Na apresentação da obra, a professora Graziela de Lourdes Novato Ferreira, ressalta que os próprios autores informam que o grupo não se autorreconhece como quilombola e faz referência como “terra de herança”. Os professores usam a nomenclatura comunidade auto-indígena brasileira. Quilombo nasce dos negros fugidos das chibatas dos patrões que se refugiavam em algum lugar. Trata-se de um movimento de resistência.

No caso de Remanso, são pessoas remanescentes dos garimpos de diamantes, que também subsistem da pecuária e da agricultura. “ Remanso é uma comunidade com características de preservação de valores culturais próprios de um pertencimento ao arquétipo das populações da Chapada Diamantina. Traz fortes elementos ligados ao processo de garimpagem do diamante. Sua vivência e tradições se traduzem num místico cultural e religioso…”Os autores são defensores da preservação ético-culturais da região.

A professora explica que Itamar, em suas conversas sempre fala dos traçados dos caminhos, capaz de nos fazer viajar por um universo mágico-poético, com seus apaixonados relatos sobre Lençóis e sobre a manifestação religiosa, denominada de Jarê, um candomblé dos encantados caboclos, que se dá sob o toque da viola. “Vejo uma presença indígena aí muito forte, salve os caboclos! Orixás, caboclos e encantados que agregam elementos indígenas e católicos.

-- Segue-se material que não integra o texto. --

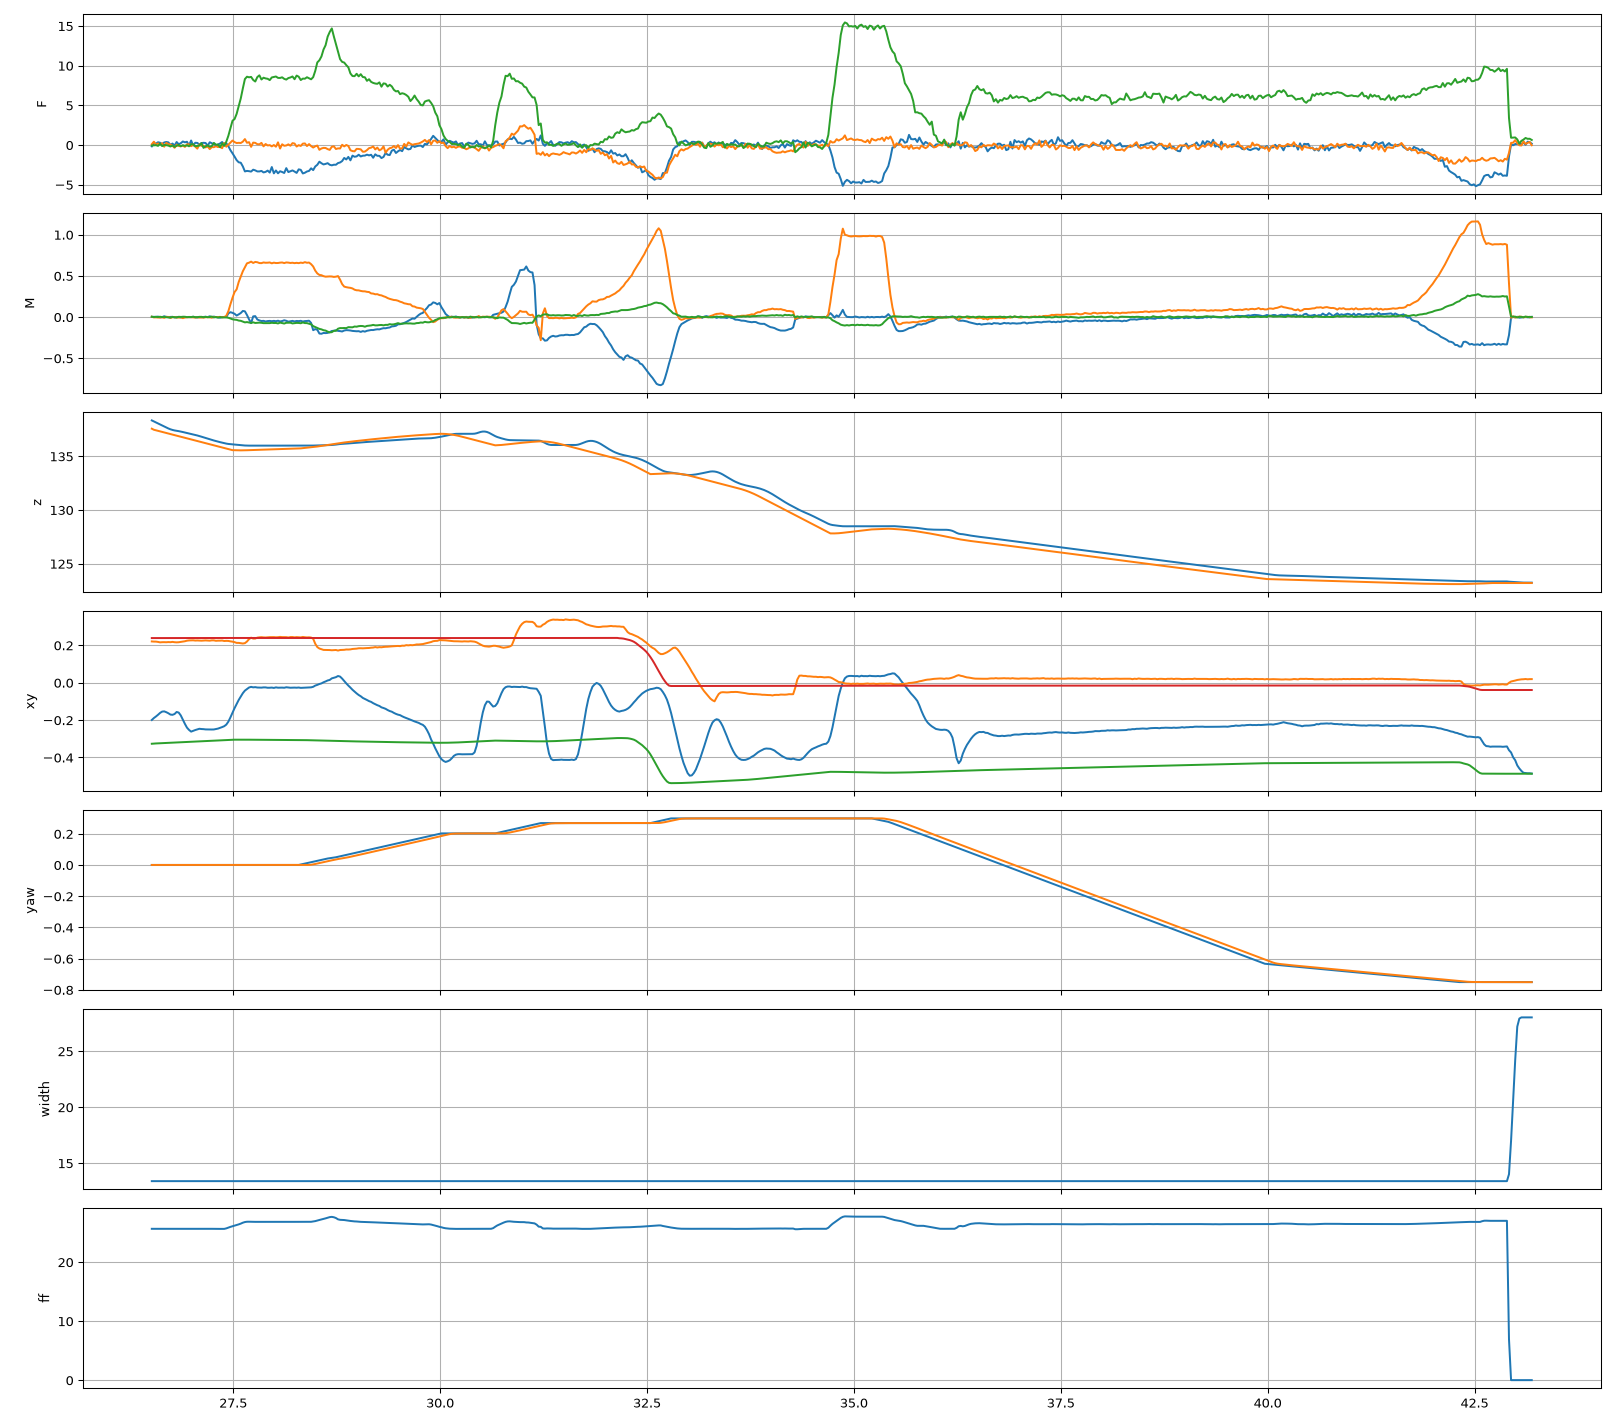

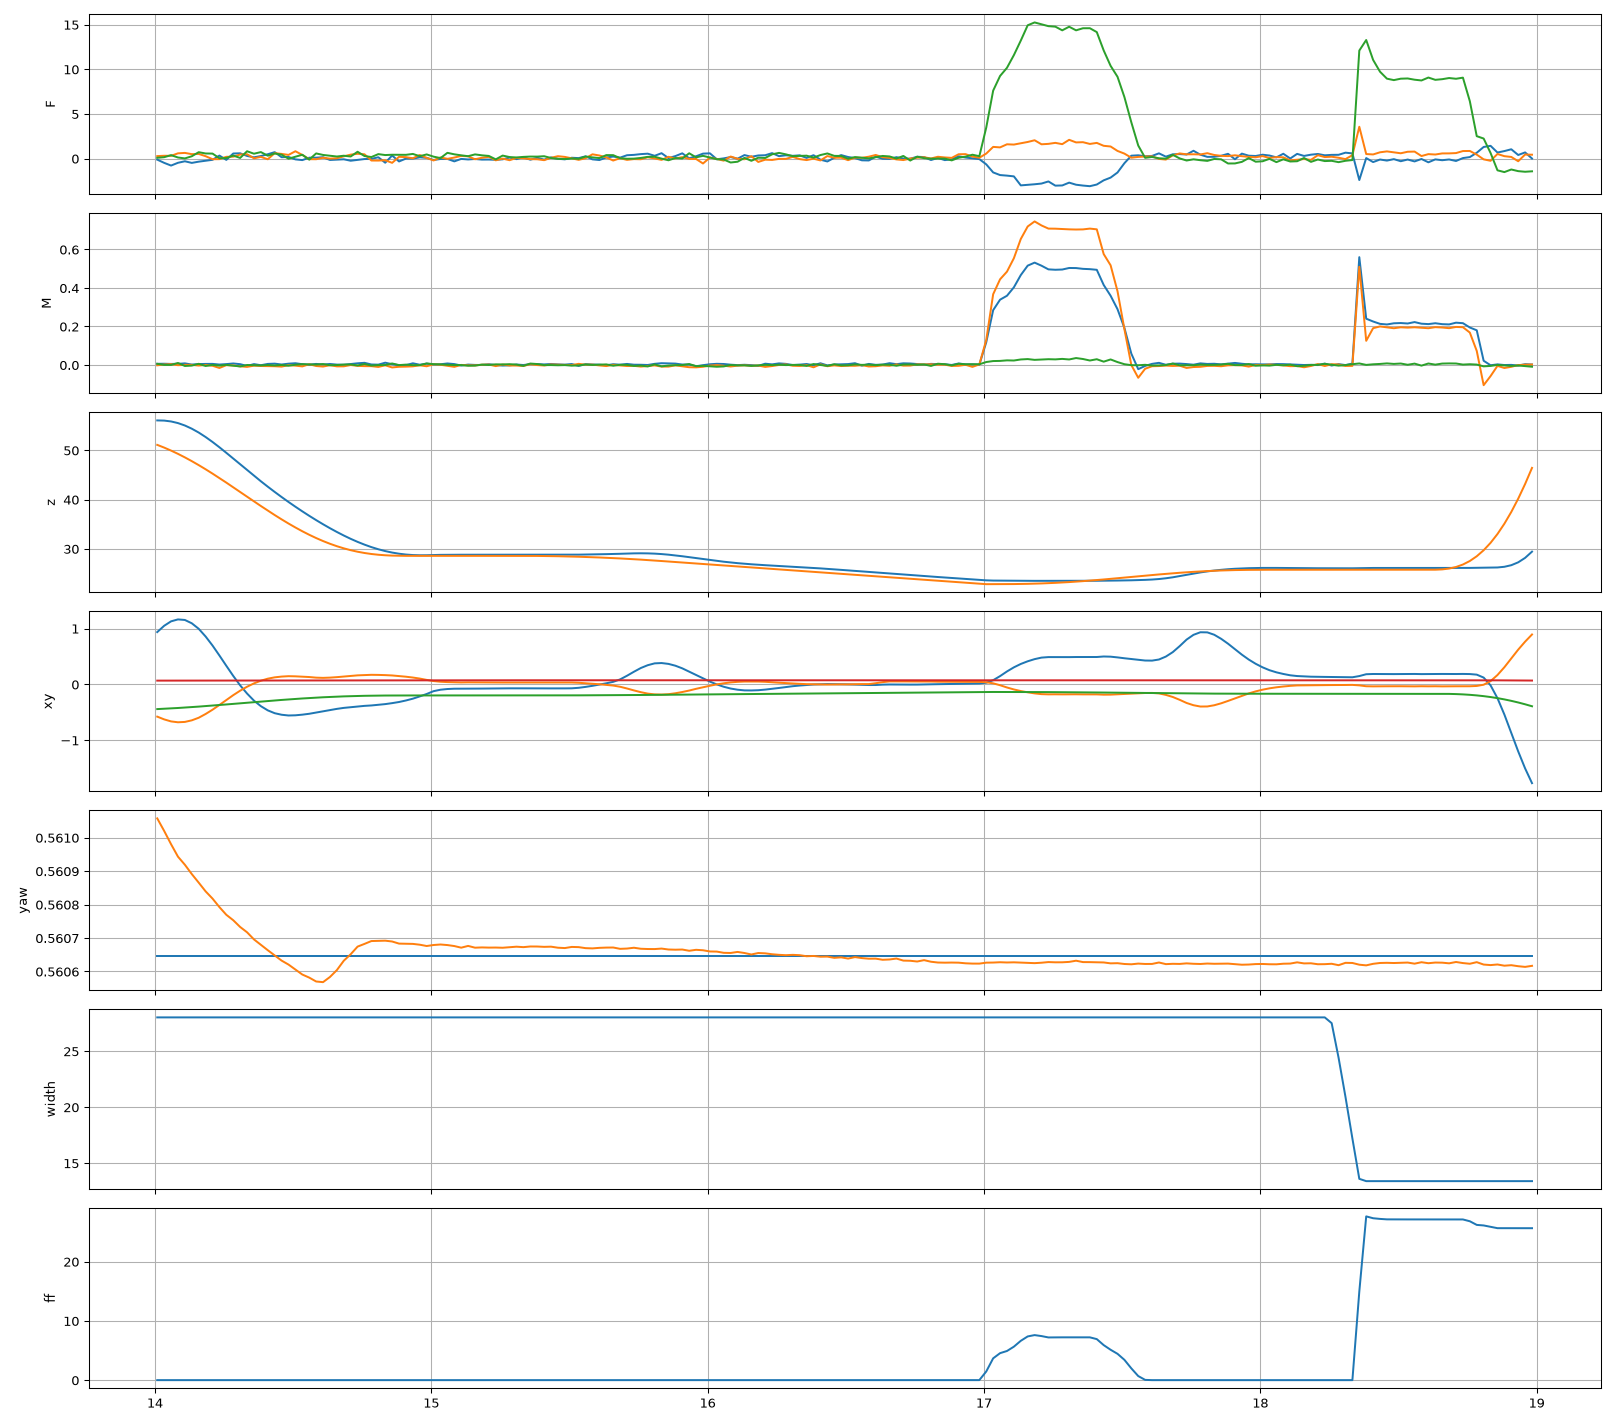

Itamar conceitua que o Jarê demonstra a pluralidade das expressões religiosas neste nosso “sertão profundo”. No prefácio do livro, editado pela Universidade Estadual de Feira de Santana, Josildeth Gomes fala das lavras diamantinas e diz que a obra é o resultado do esforço de dois apaixonados pelo mundo do garimpo que não chegaram às lavras em busca do diamante, mas que se tornaram garimpeiros da alma e de coração.

Ele classifica Remanso como uma comunidade garimpeira afro-indígena. Diz que os autores procuram esclarecer que Remanso é uma comunidade resultante da ocupação de negros, provavelmente de origem banto, que se deslocaram no século XVIII para a região direita dos Marimbus, um imenso pantanal existente na região.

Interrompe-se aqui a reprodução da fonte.